They were one of the first small jazz combos to perform in concert halls rather than nightclubs. They earned a variety of honors, including the first NAACP award for cultural contributions in the field of music in 1957, top billing on numerous jazz magazine polls, and honorary doctorates from Berklee College.
Two of the four founding members, pianist John Lewis and drummer Kenny Clarke, met and first performed together in 1944 while stationed with the US army in France during World War II. In 1946, they reconnected in New York, where Clarke, who had joined his friend Dizzy Gillespie's big band, introduced Gillespie to Lewis, who went on to replace Thelonious Monk as the band's pianist. The band's rhythm section now consisted of Lewis (piano), Milt Jackson (vibraphone), Ray Brown (bass), and Clarke (drums).

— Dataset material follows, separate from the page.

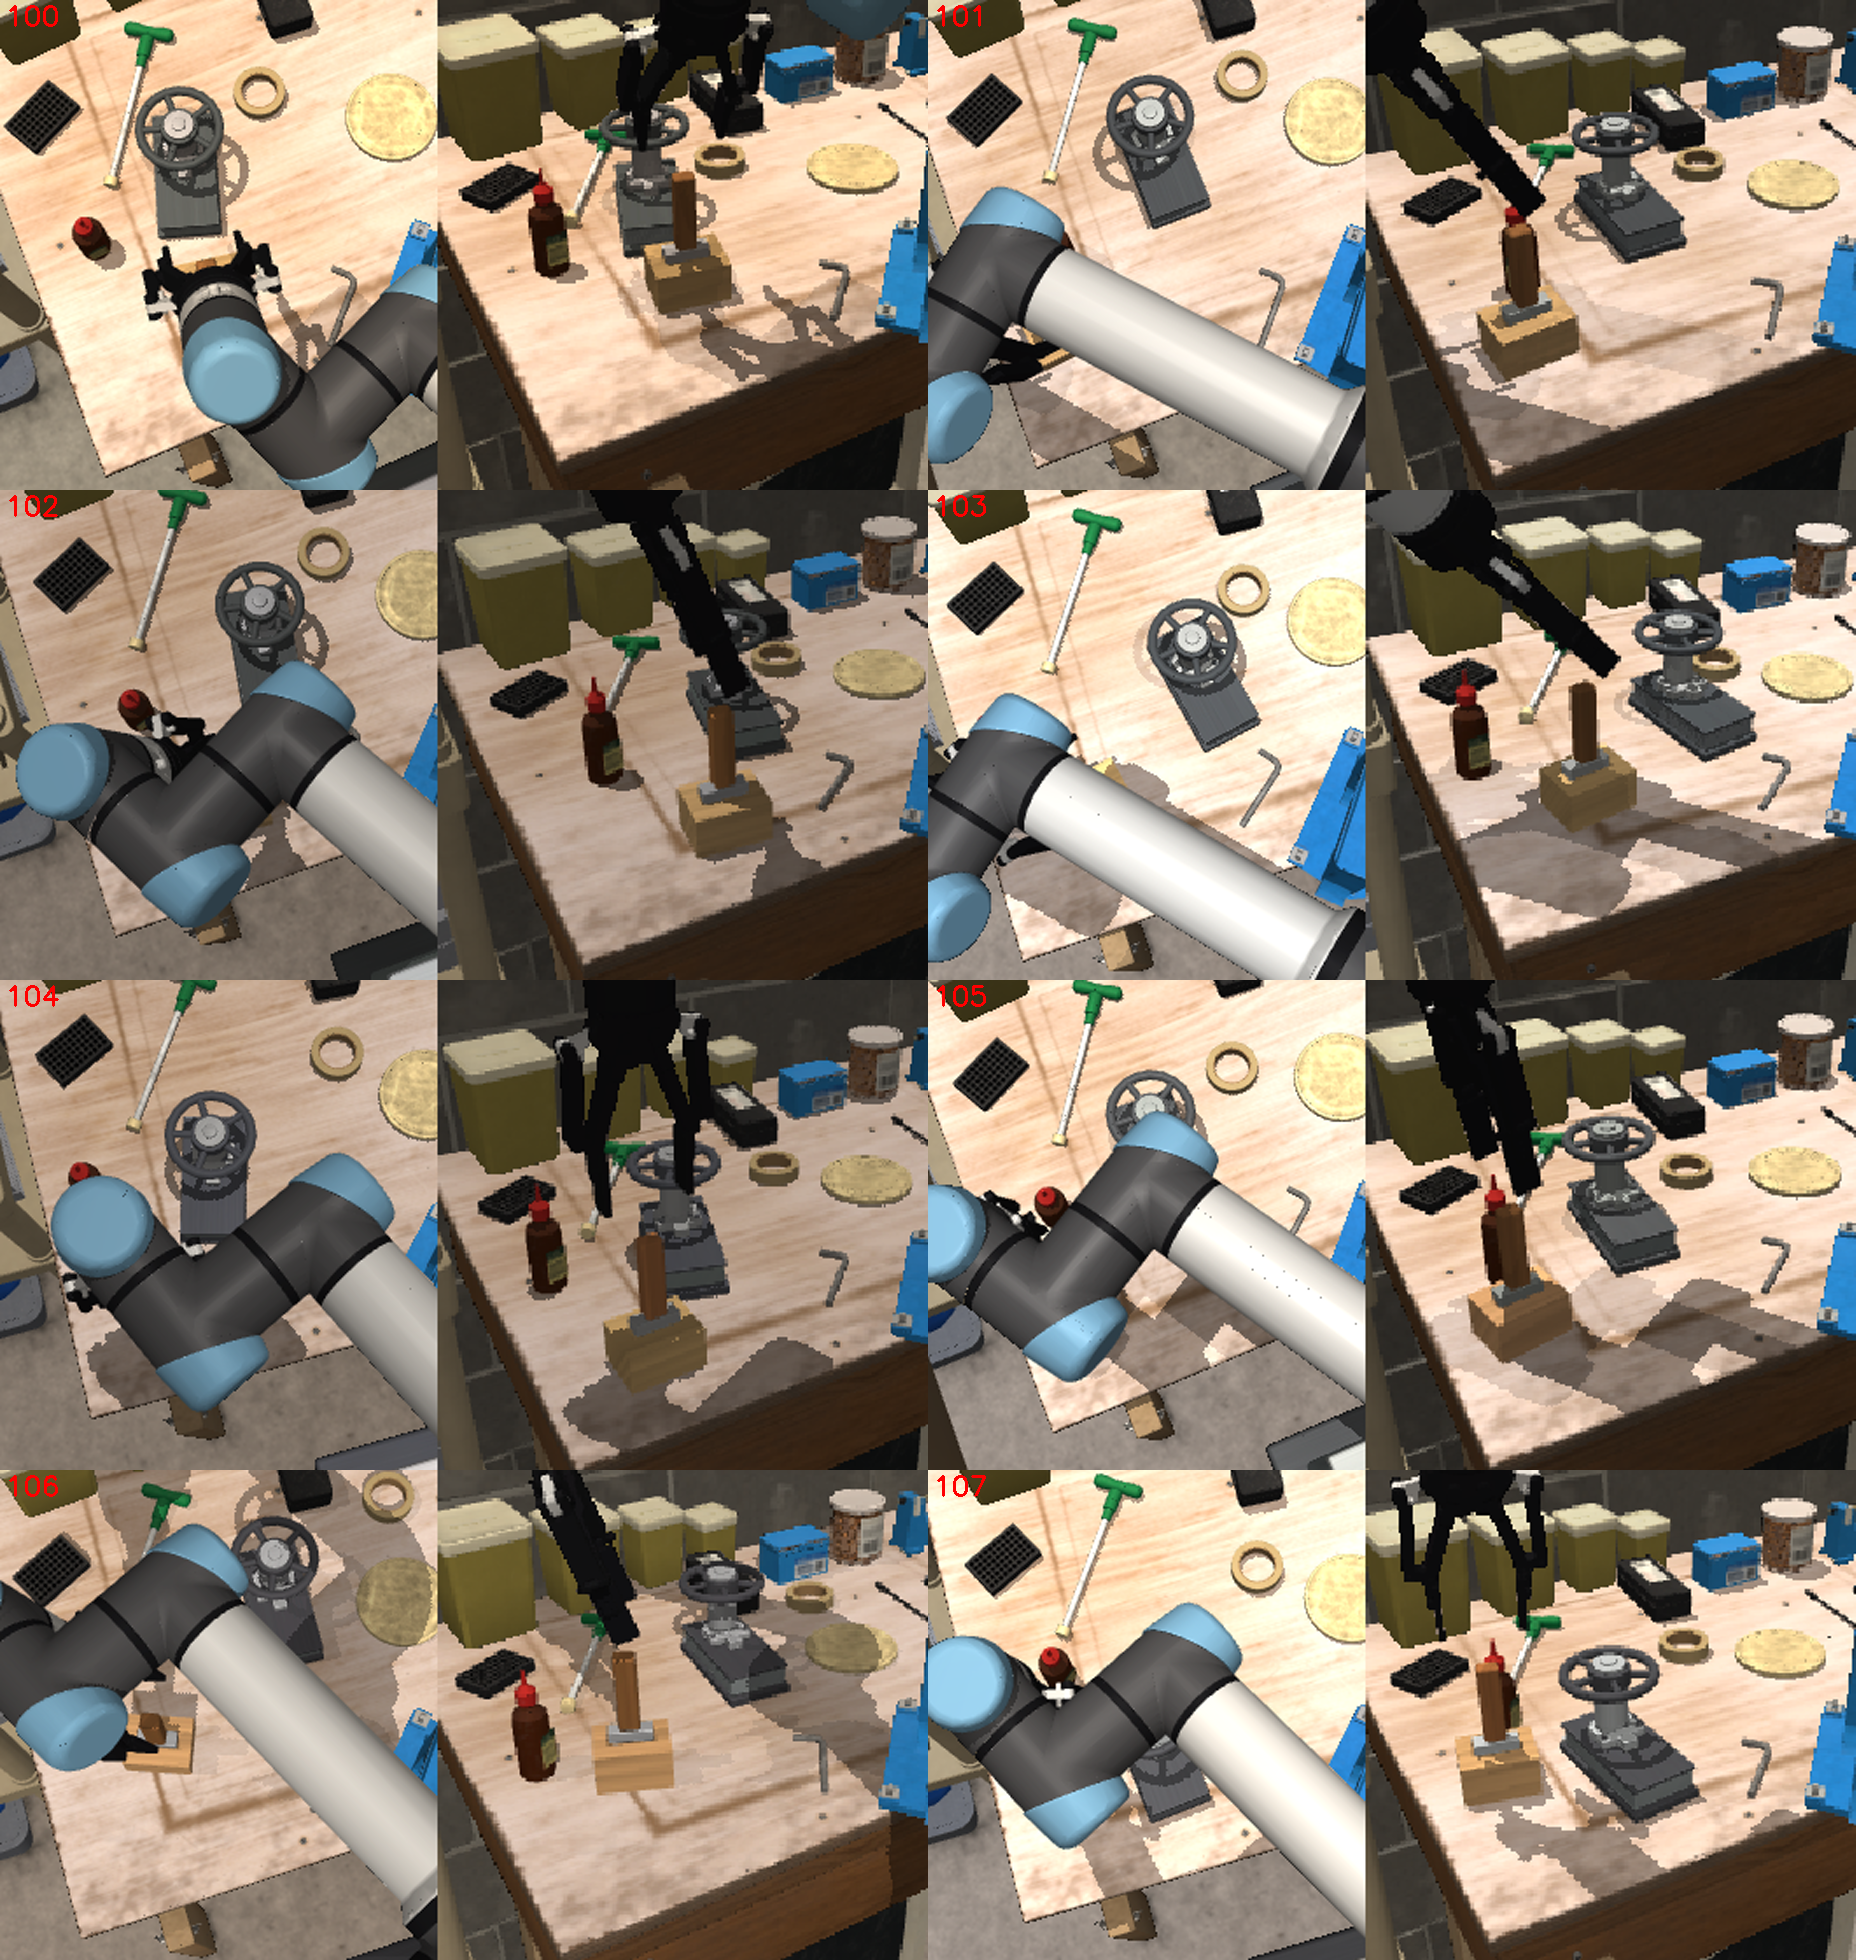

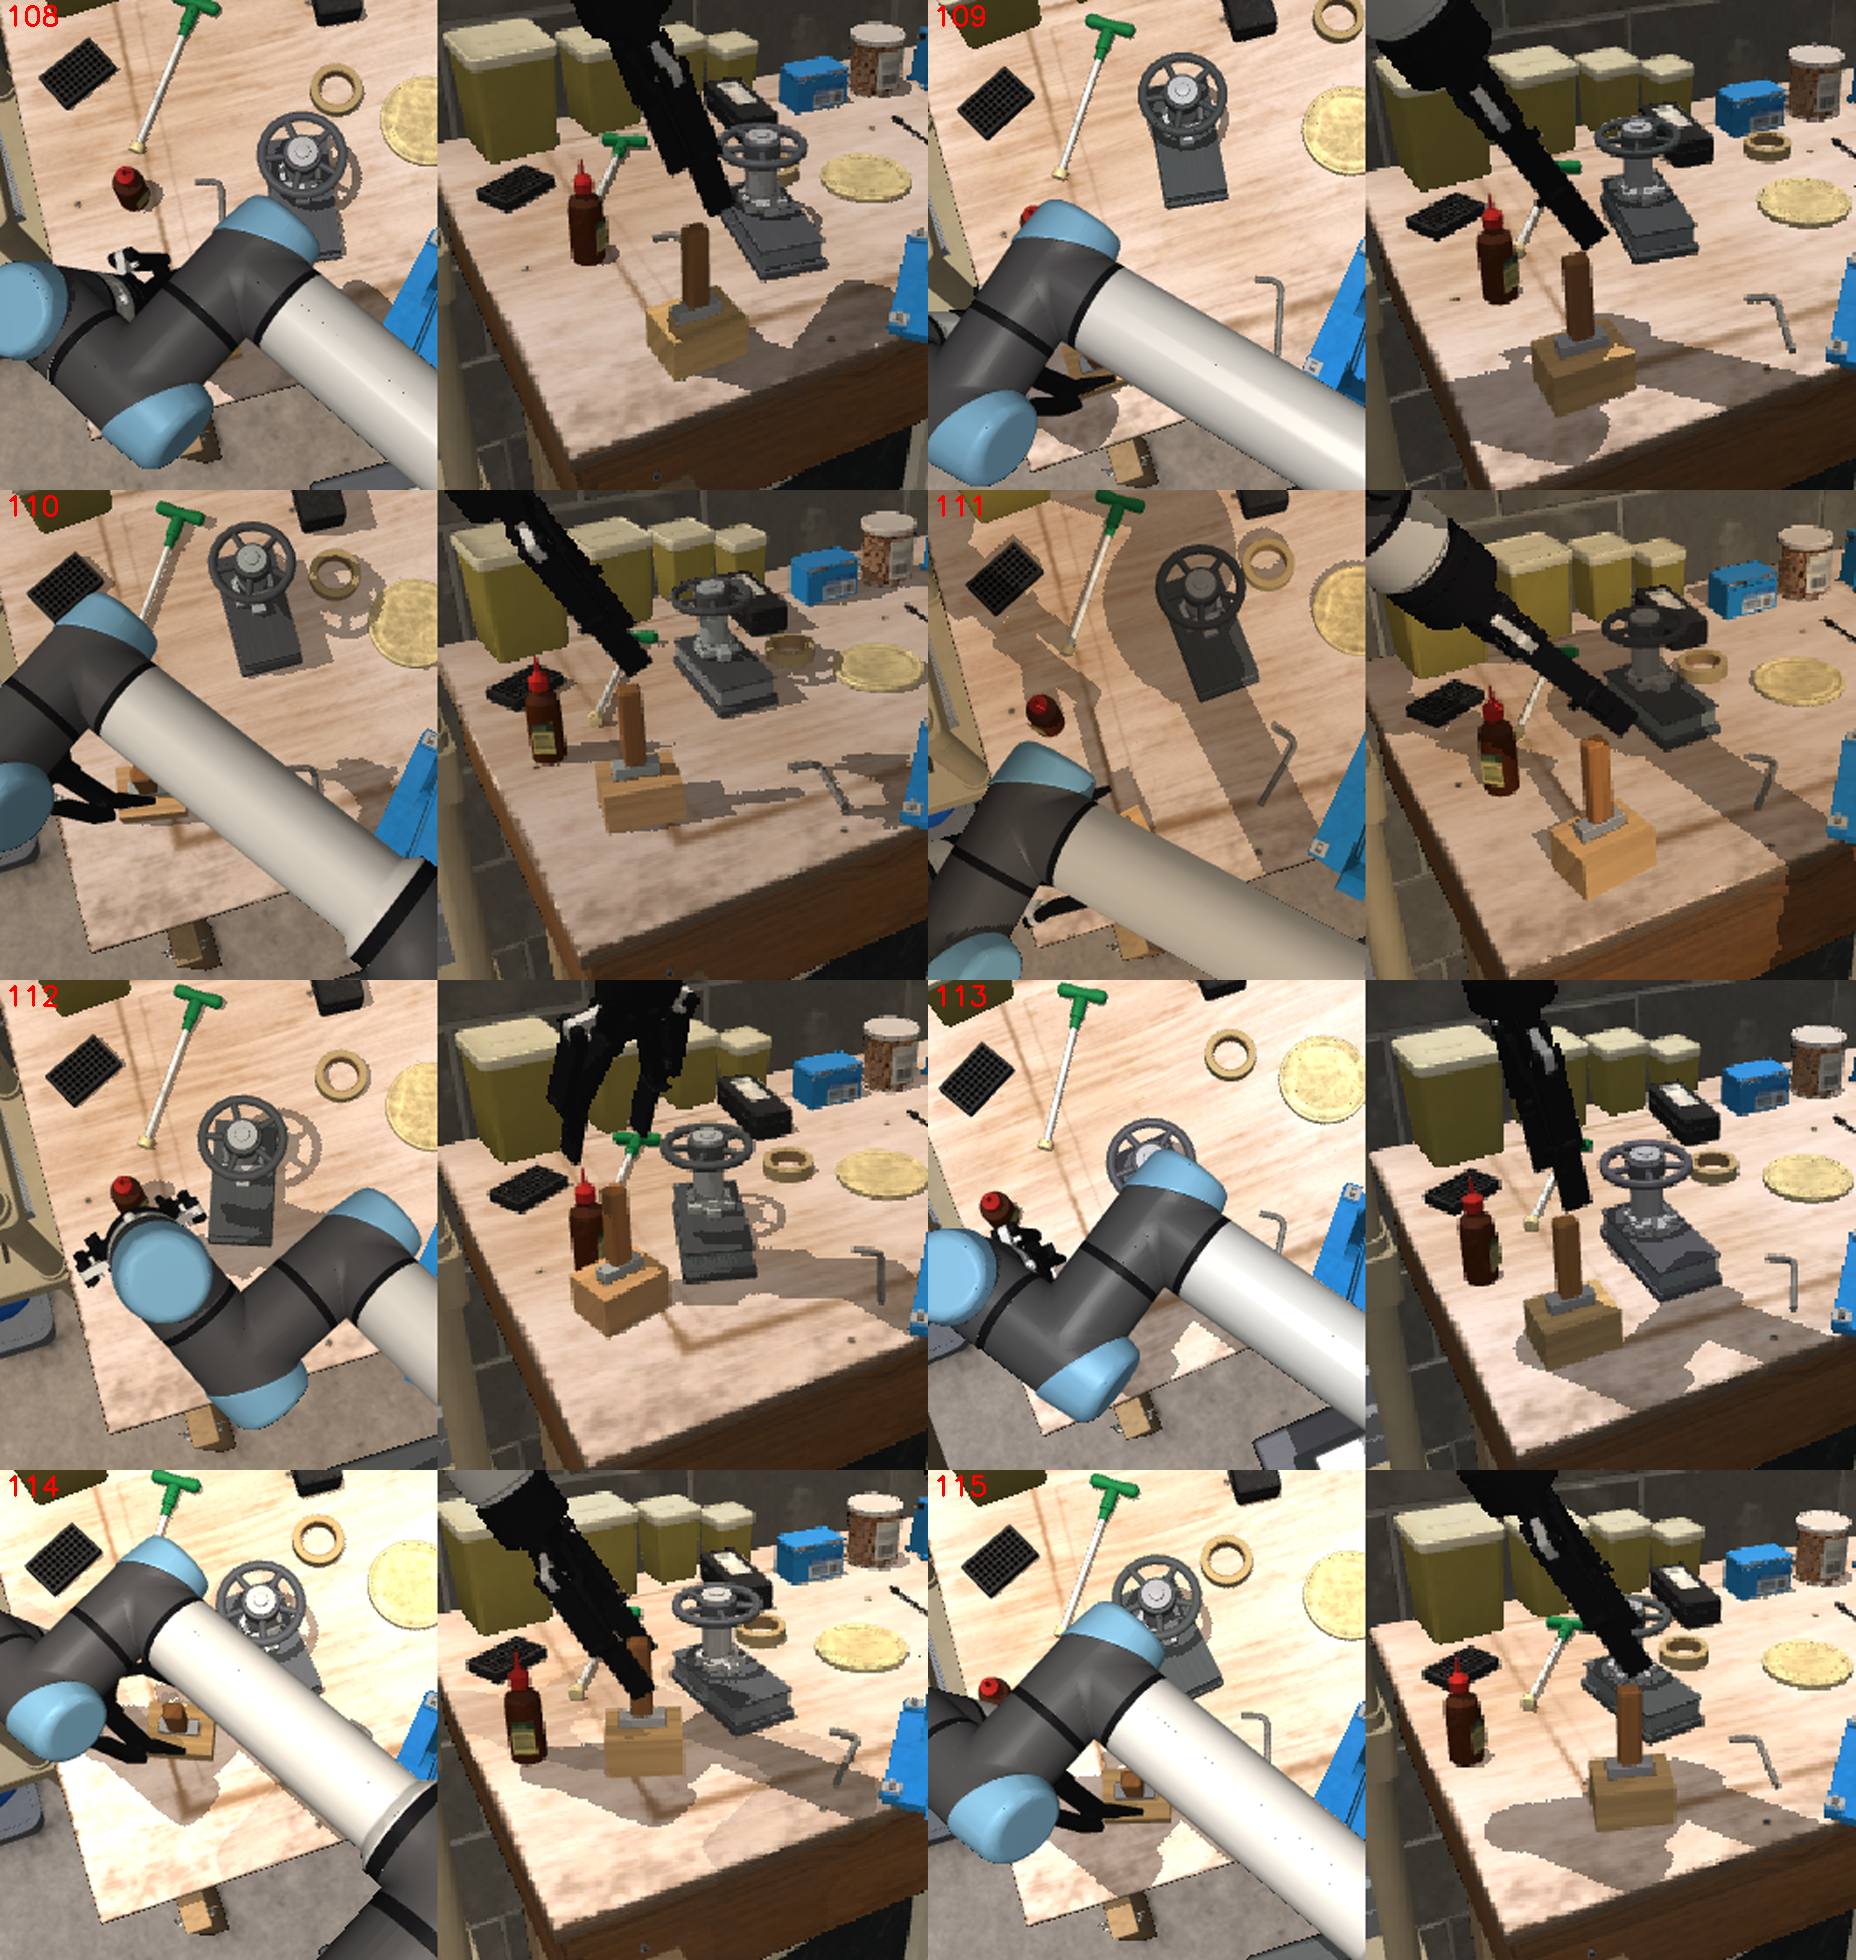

At the time of this recording, Ray Brown on the bass had been replaced with Percy Heath, but the other 3 remained involved. The actual sessions had taken place in June 1953, December 1954, and January 1955, and (as Prestige Records had yet to enter the 12-inch LP era) were first released on two 10-inch albums, entitled Modern Jazz Quartet. The 12" album was called Django & came out in 1956.
The song itself was written by Vernon Duke back in 1934 & has become a jazz standard & recorded multiple times over the years.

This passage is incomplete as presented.